Pharmacists are turning to digital technology in response to an anticipated decrease in profit as a result of the Federal Government’s new 60-day pharmacy dispensing policy.
The CommBank Pharmacy Insights 2023 report showed that as a response to the policy, pharmacists are trying to improve competitiveness and customer experiences by ramping up their digital capabilities, expanding professional services and their scope of practice.
“Digitisation is providing opportunities for pharmacies to create greater efficiencies in managing their day-to-day operations and implementing solutions to improve workflow and cost management,” said CommBank Health Chief Executive Officer (CEO), Albert Naffah.
“Pharmacies are also strengthening their customer proposition with more professional services (50.5%), such as vaccinations and prescribing, as well as product ranges (24.5%) including vitamins, compounding medications, and practitioner-only products, skincare and beauty, and gifts.”

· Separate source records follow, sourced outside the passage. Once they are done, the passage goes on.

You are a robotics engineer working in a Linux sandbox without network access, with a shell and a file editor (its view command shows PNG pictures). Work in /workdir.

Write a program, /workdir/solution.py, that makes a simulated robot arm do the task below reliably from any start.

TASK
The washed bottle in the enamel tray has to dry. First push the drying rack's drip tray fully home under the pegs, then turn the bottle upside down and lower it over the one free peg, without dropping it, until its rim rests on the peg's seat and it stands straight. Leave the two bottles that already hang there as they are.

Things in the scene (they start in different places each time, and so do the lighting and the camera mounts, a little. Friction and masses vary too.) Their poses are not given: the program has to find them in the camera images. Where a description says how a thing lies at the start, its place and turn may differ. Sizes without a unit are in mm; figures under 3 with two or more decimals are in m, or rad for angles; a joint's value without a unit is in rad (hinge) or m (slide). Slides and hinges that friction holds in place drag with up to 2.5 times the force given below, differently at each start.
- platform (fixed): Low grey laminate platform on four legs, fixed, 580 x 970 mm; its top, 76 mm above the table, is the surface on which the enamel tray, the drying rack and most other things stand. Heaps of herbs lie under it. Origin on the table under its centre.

The report also showed that confidence among community pharmacies reached its highest-ever point in late November 2022, but declined sharply by May 2023, following the announcement of the 60-day dispensing policy.
In April 2022, Health Minister Mark Butler announced the move towards 60-day prescriptions to allow patients to pick up two months’ worth of prescriptions at a time for the price of one from September 1 in order to help ease the cost of living pressures – particularly those with chronic conditions.
The move has seen the Federal Government slammed by the Pharmacy Guild of Australia who claim it will negatively impact community chemists who are already struggling.
Some community pharmacists have taken to the streets to protest against the 60-day dispensation move, claiming it will force them to start charging customers for once-free services to help make up the financial shortfall – particularly impacting the price aged care residents pay for their medication.
The retaliation could see patients pay between $10 and $15 for services like blood pressure checks, wound dressing, baby weighing and medication home delivery.
“It’s going to kill our businesses and the Government just doesn’t want to listen,” one pharmacist told 9News.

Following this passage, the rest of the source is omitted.